Biden administration coverup and stonewalling

 Washington Times Editorial:

On President Biden’s first day in office, then-White House press secretary Jen Psaki vowed that the administration would “bring transparency and truth back to government.”

What a useless promise. The Biden administration has turned out to be one of the most opaque, secretive and nontransparent in decades, creating the overt appearance of impropriety.

After Republicans won control the House of Representatives and promised to investigate Mr. Biden’s son Hunter’s overseas business dealings, among others, the White House told incoming House Oversight Committee Chair James Comer and House Judiciary Chair Jim Jordan to pound sand.

While in the minority, the White House claimed it couldn’t cooperate with House Republicans because they simply weren’t in the majority. When they won, the top lawyer for the president notified both men in letters that all oversight demands made in the last Congress would have to be renewed — once Messrs. Comer and Jordan were sworn in.

Now that the 118th Congress is up and running, the Biden administration has continued its stonewalling. Mr. Comer sent a request to the Treasury Department to provide information on Biden family financial transactions that may have been marked suspicious, with a deadline for responses last week.

On Jan. 25, the Treasury Department responded, saying it must first determine if Mr. Comer’s request is consistent with “longstanding Executive Branch interests.” It asked Mr. Comer to “specify in writing [his] purpose in seeking to obtain the requested information and the use [he] intends to make of it” in a letter sent to the congressman.

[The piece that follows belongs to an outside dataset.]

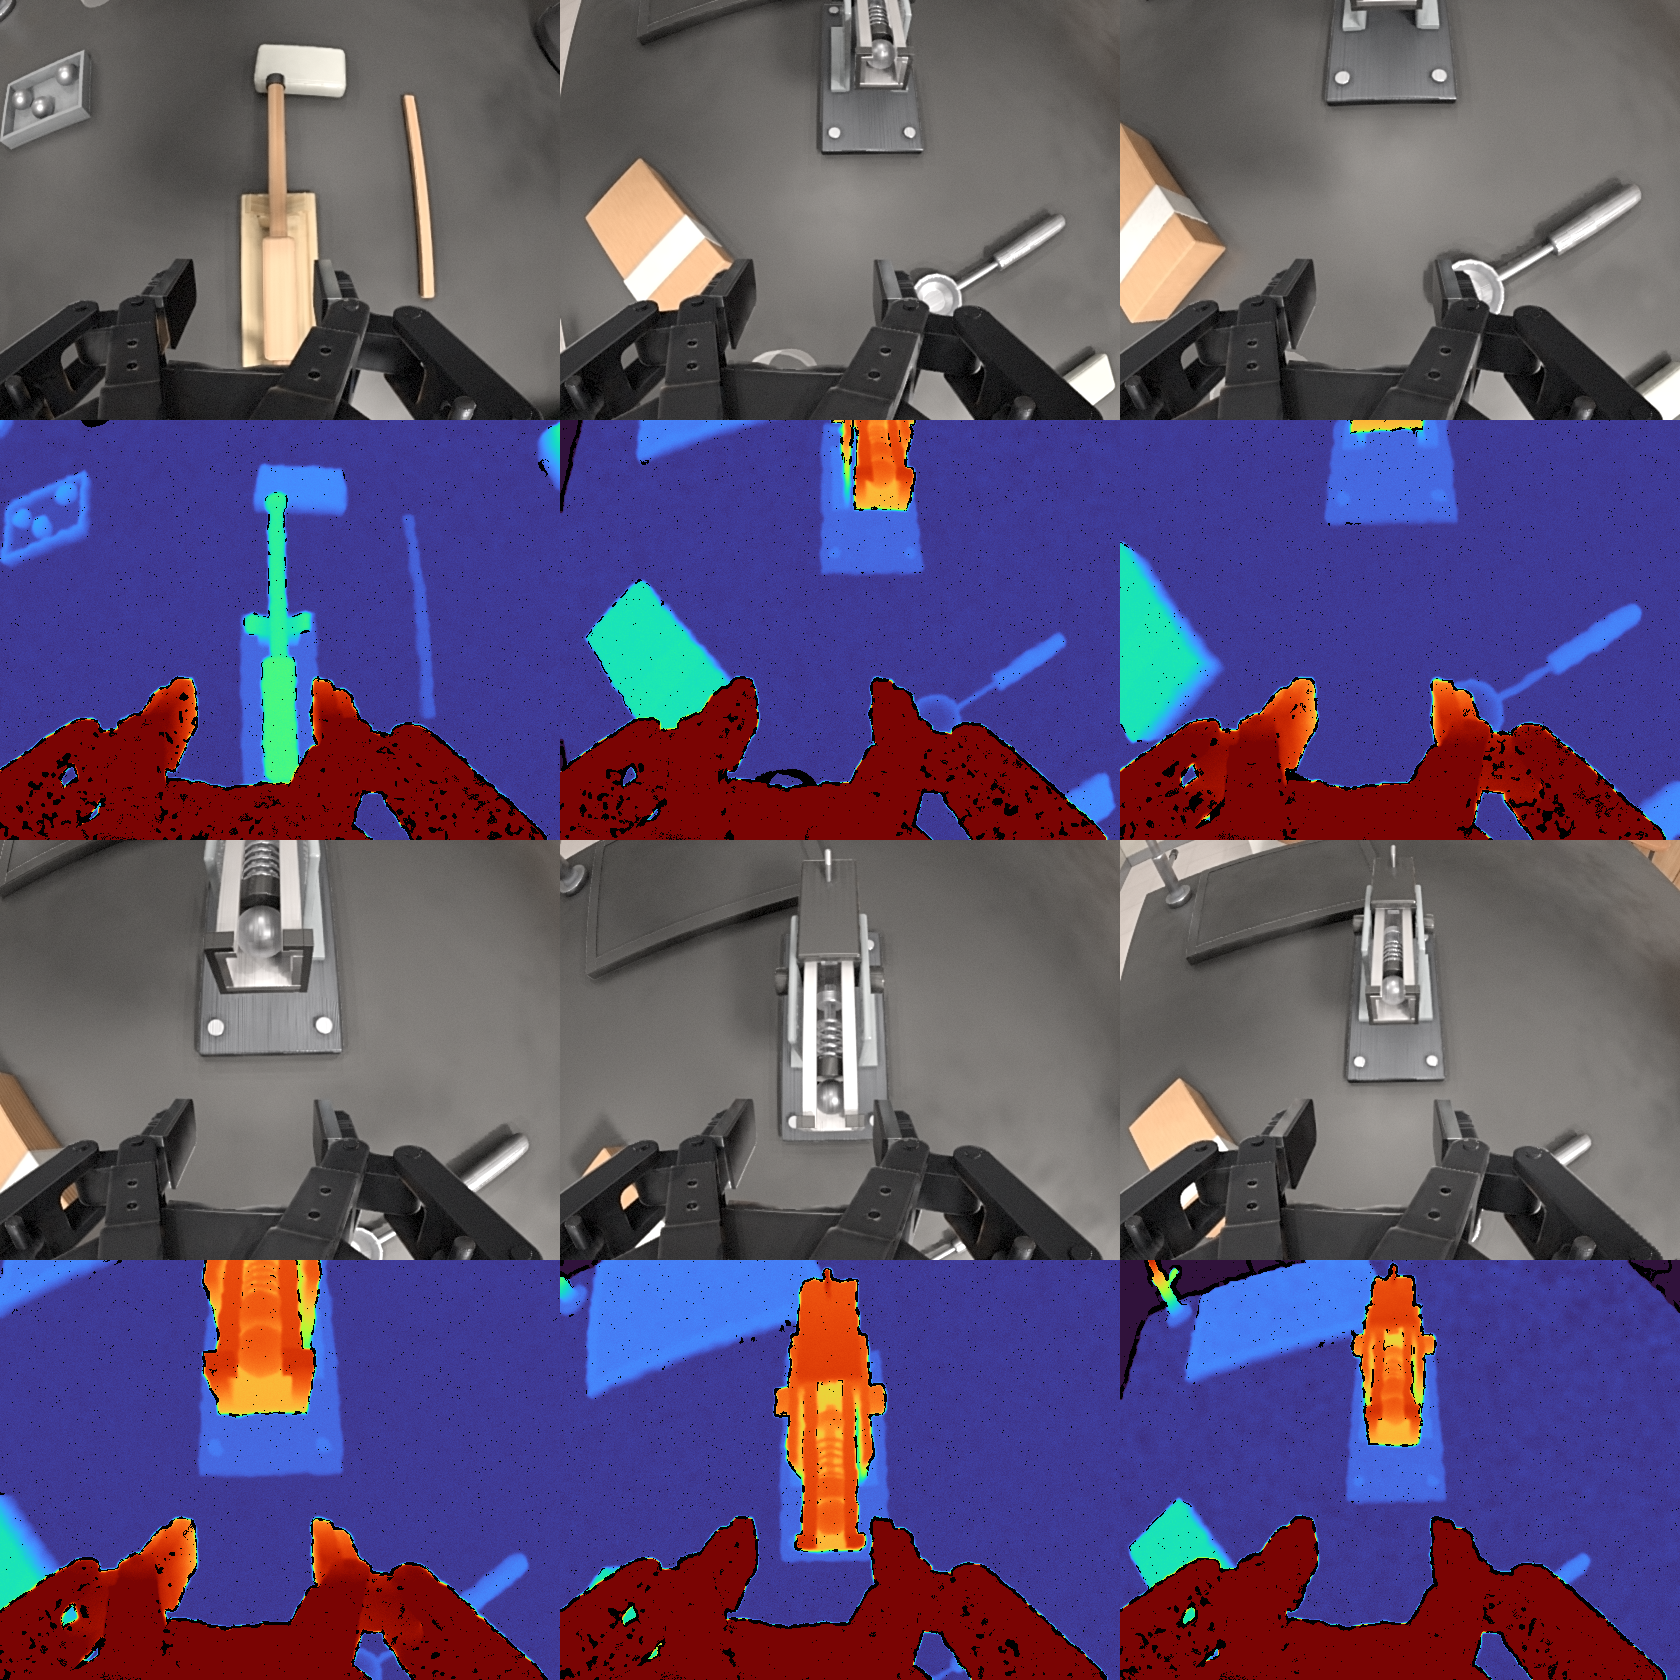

“This coordinated effort by the Biden administration to hide information about President Biden and his family’s shady business schemes is alarming and raises many questions,” Mr. Comer said in a statement after Treasury’s letter was released. “We will continue to press for access to suspicious activity reports generated for the Biden family and their associates and will use the power of the gavel to get them if needed.”

The power of the gavel will be needed.

It took the Biden administration 68 days — on Jan. 10, after the midterm elections — to disclose to the American public that classified information was found at Mr. Biden’s think tank on Nov. 2.

White House officials assured us they had no idea the materials were there and were working with the National Archives in a transparent matter.

But in reality, the Biden administration wasn’t forthcoming.

It misled the people to believe the Nov. 2 incident was a one-off occurrence, which it was not.

On Jan. 12, the president acknowledged that more classified documents has been found in his garage at his Wilmington, Delaware home — near his prized classic Corvette — but told the nation not to worry about sensitive state secrets being compromised or exposed because his garage was locked.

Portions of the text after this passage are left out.